I said: "You're too weak to talk. Don't try. But I'm glad you heard it." Poor Mr Loomis. I think he was saying that my playing had helped him. I wondered if he had heard my reading, too.

He had. The next day he seemed twice as strong. His temperature was only a hundred and one, and I had not even done the alcohol rub. He could move a little, though not enough to feed himself. But he kept his eyes open longer, and looked at things in the room. When he spoke again he was not so vague and breathless; but he was still remembering back to the bad days, as before.

"I thought I was a long way from—from everything. Somewhere cold. Floating away. It was hard to breathe. But I heard you talking, and then the floating stopped as long as I listened. And the same with the music."

"You're much better now."

"I know. Not so cold any more."

I fed him more of the custard and the soup, about every two hours, and he seemed to be hungrier each time. In fact his appetite became very good, and on the third day I switched to solid food. He was making up, of course, for all the days he had eaten nothing. I would guess he had lost fifteen pounds or more.

On the fourth day, another milestone. I went in with his lunch, prepared to feed it to him as before. He was on his side, propped up on one elbow, and I noticed that the colour in his face was much better: up from blue to white to almost normal skin tone. He said:

"If you'll help me up, I think I can do it myself."

"Do what?"

"Eat."

I hesitated and he said, quite urgently: "Let me try, at least."

So I got some more pillows and put an arm under his shoulders to help him up. He sat with the lunch in his lap and fed himself; he was rather shaky but obviously determined to do it, and satisfied with himself when he could. I suppose he had felt like a baby being spoon-fed. Fortunately the lunch was stew, and easy to eat; just the same, he had turned a shade paler before he was finished, and seemed glad to lie down again. But he ate it all himself.

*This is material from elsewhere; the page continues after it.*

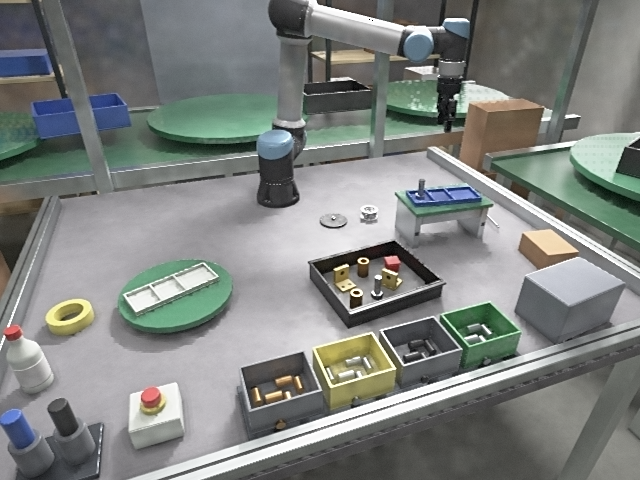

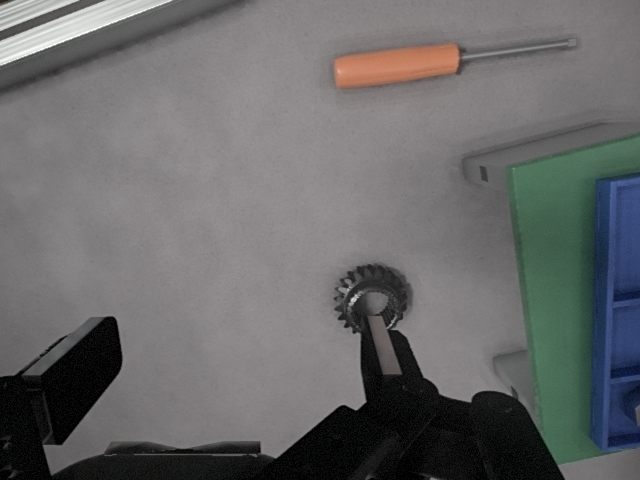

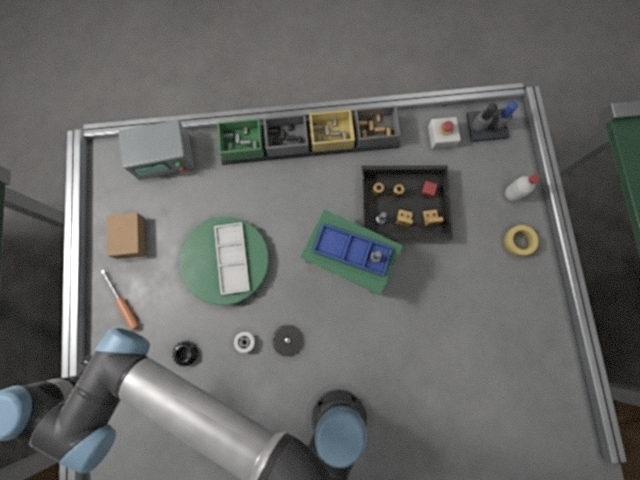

My worry over him grew less each day, and as always with worries (mine at least) when a big one fades away the smaller ones start creeping in. I went out to the garden I had been neglecting—I had scarcely looked at it for two weeks—and the field I had ploughed but never planted. They are, as I said, smaller worries, but real ones. We can live through next winter on what is in the store, and so can the cows and chickens. But there is a danger point beyond that, because the seeds I wanted to plant were already two years old, and next year they would be three, and each year fewer of them would germinate. So I really needed to get some in the ground, if only to harvest the new seeds.

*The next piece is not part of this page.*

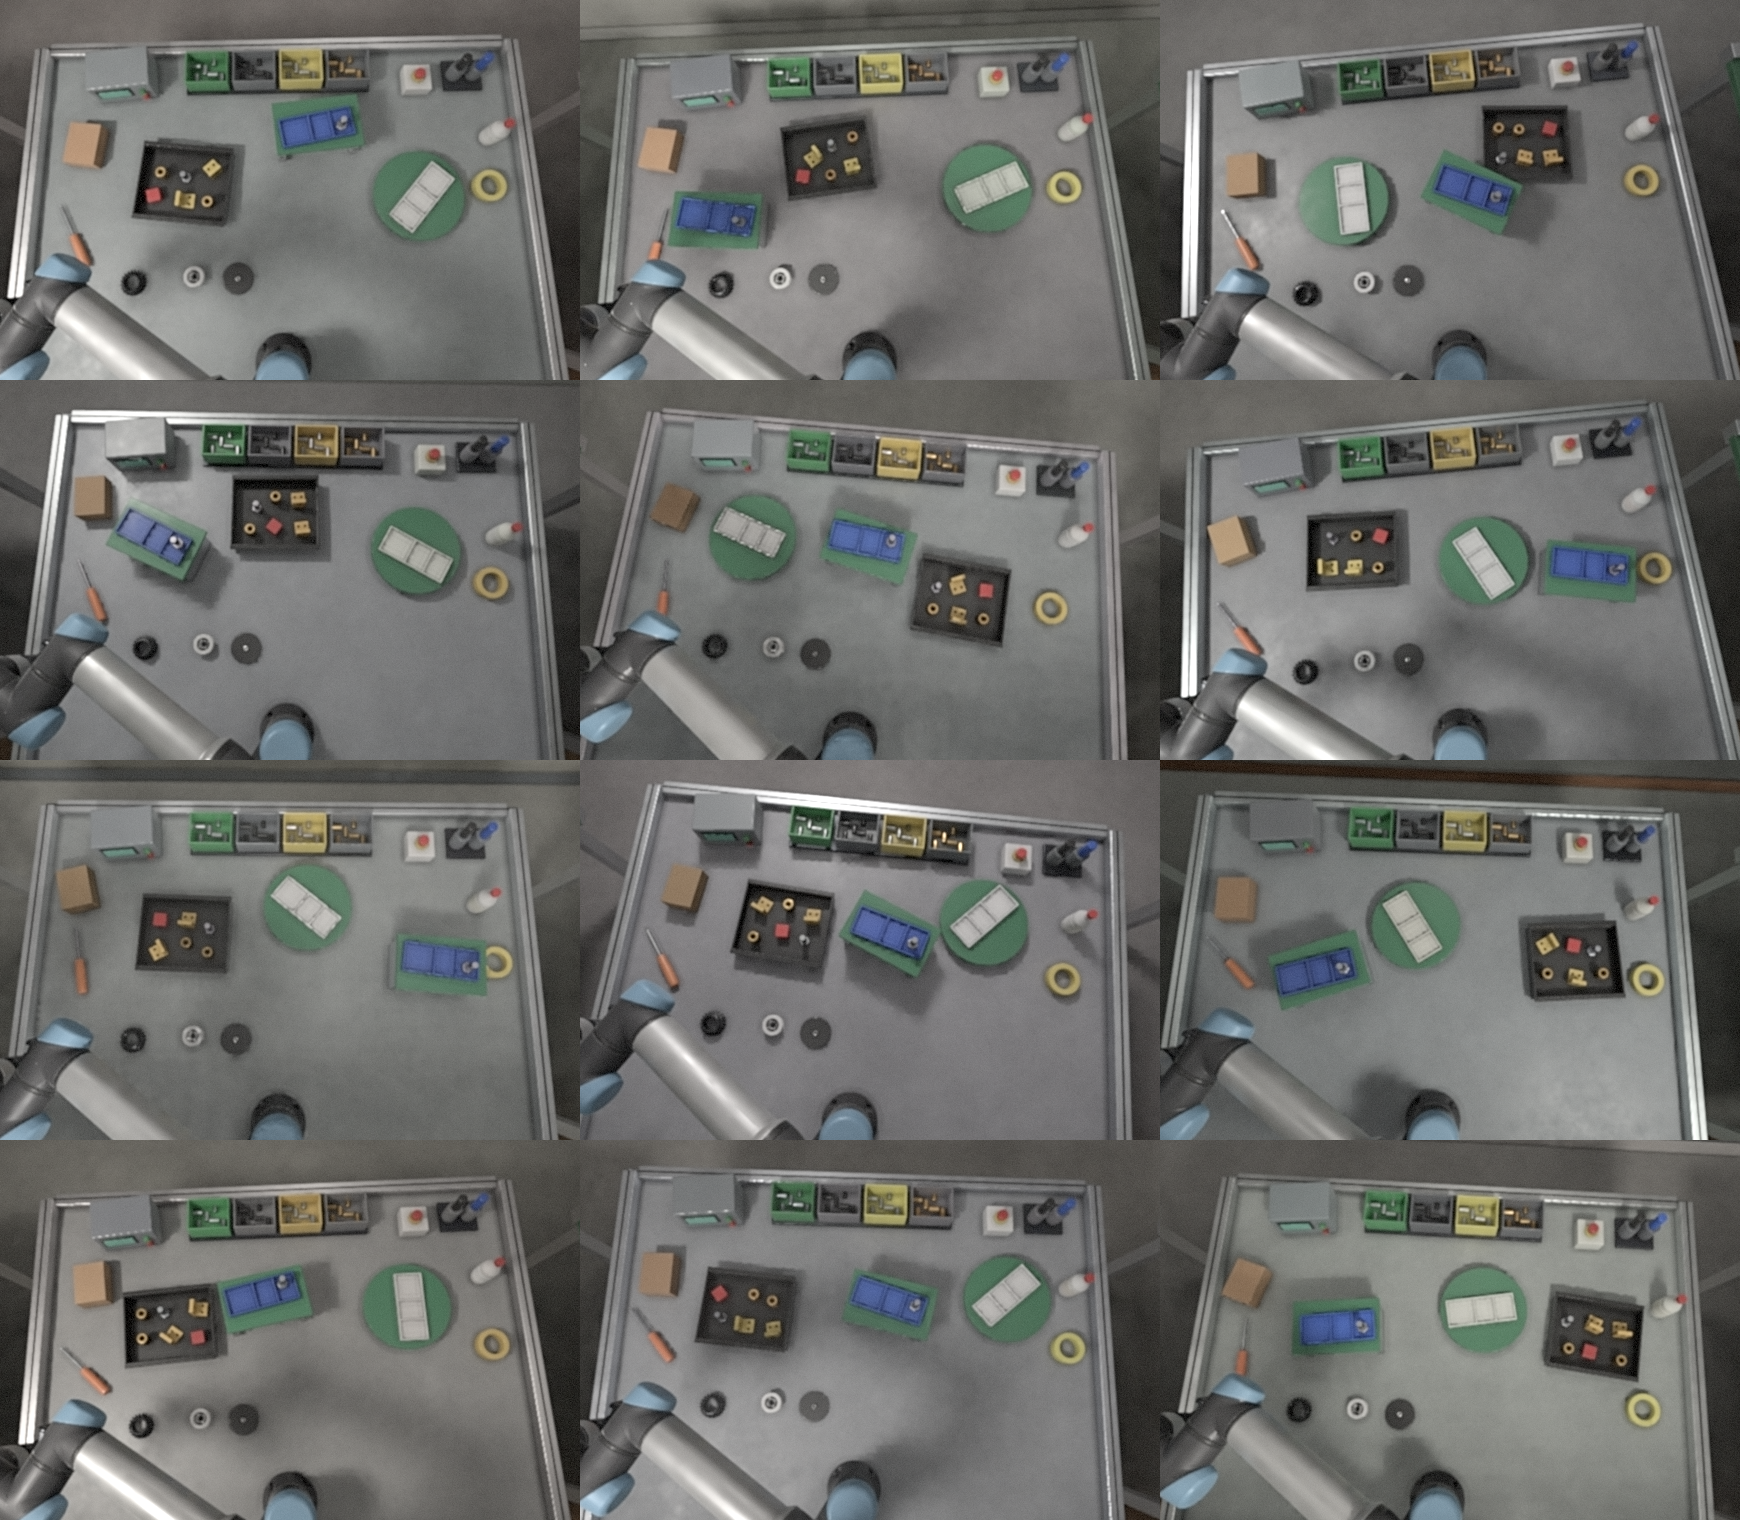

I regarded this worry as entirely my own, and of course did not intend to say anything to Mr Loomis about it, sick as he still was. In any case it was not as bad as it might have been. I walked through the rows of the garden and saw that everything had come up; the earth had grown somewhat too hard and caked, but that had done no damage yet. I could fix it quickly with a hoe and a hand cultivator—both were leaning against the fence near the gate where I had left them two weeks ago. Everything was a month late, which meant the peas would not do much if it turned hot—not many to eat, but surely enough for seeds next spring. We would have lettuce, radishes and mustard greens starting in two more weeks. Even the potatoes had small but healthy looking green vines coming.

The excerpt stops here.